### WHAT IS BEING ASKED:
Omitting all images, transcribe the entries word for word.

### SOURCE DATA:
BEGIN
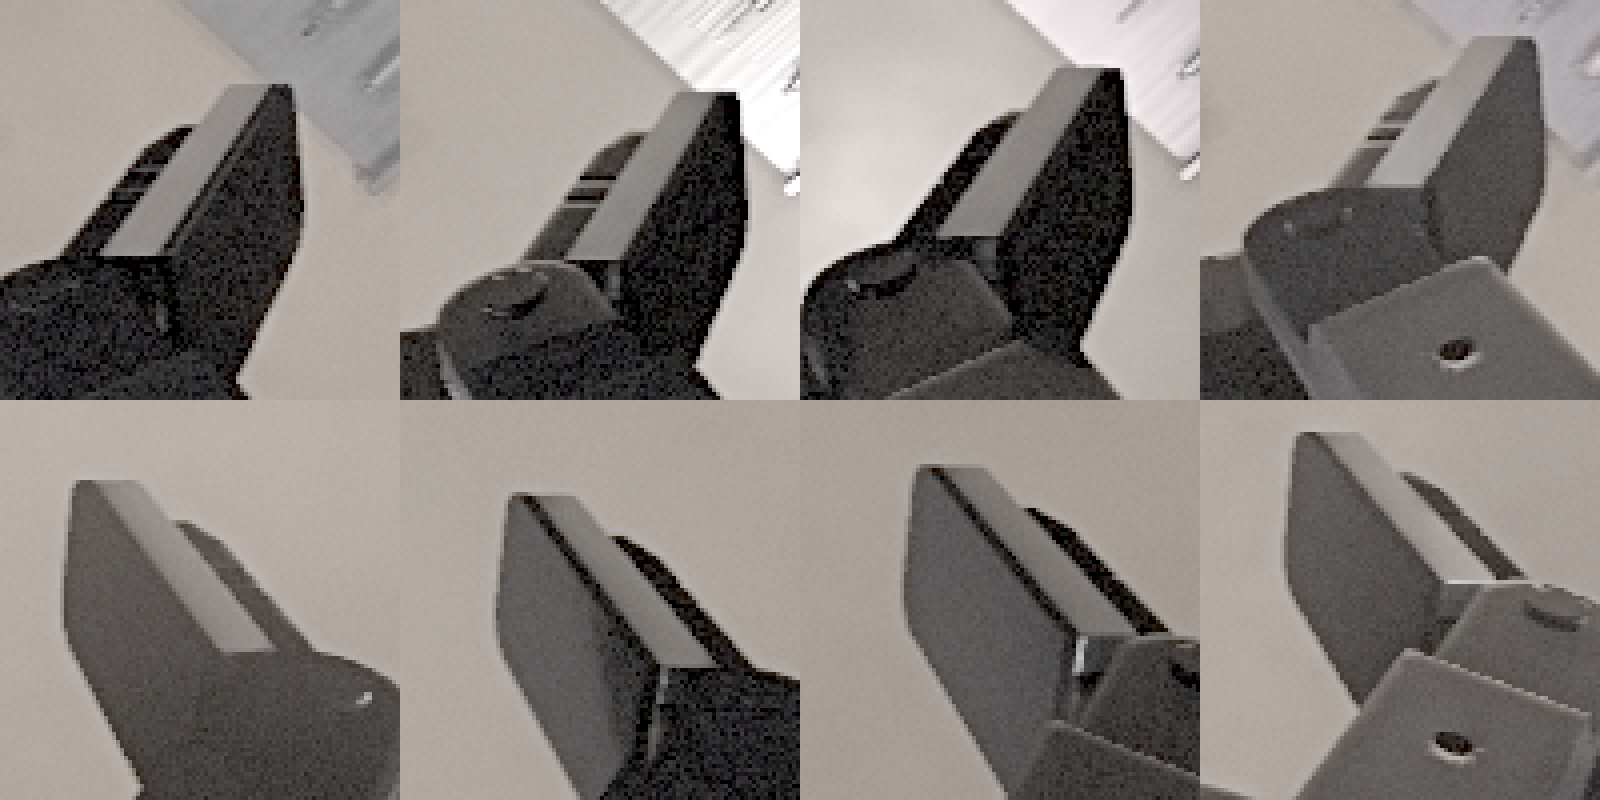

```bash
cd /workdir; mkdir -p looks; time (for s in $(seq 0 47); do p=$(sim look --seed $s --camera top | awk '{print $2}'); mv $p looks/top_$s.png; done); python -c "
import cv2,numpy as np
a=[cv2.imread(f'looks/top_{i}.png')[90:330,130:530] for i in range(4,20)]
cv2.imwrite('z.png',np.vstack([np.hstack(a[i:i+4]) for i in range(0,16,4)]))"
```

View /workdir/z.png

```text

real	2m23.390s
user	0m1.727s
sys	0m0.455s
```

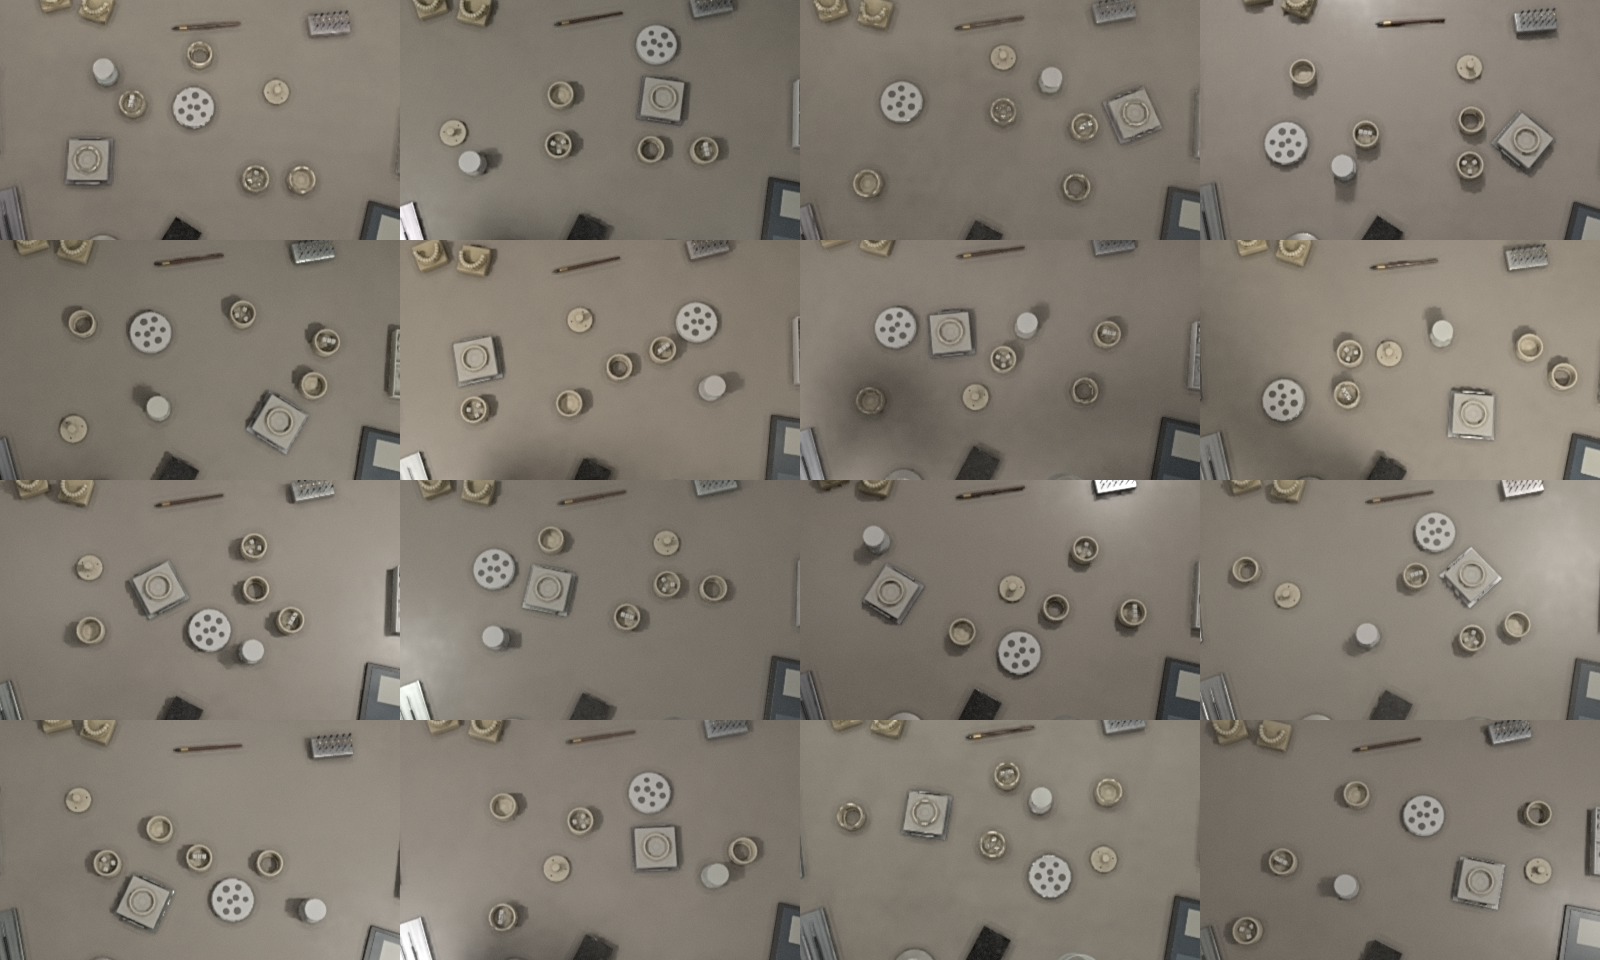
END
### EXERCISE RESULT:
```bash
cd /workdir; mkdir -p looks; time (for s in $(seq 0 47); do p=$(sim look --seed $s --camera top | awk '{print $2}'); mv $p looks/top_$s.png; done); python -c "
import cv2,numpy as np
a=[cv2.imread(f'looks/top_{i}.png')[90:330,130:530] for i in range(4,20)]
cv2.imwrite('z.png',np.vstack([np.hstack(a[i:i+4]) for i in range(0,16,4)]))"
```

View /workdir/z.png

```text

real	2m23.390s
user	0m1.727s
sys	0m0.455s
```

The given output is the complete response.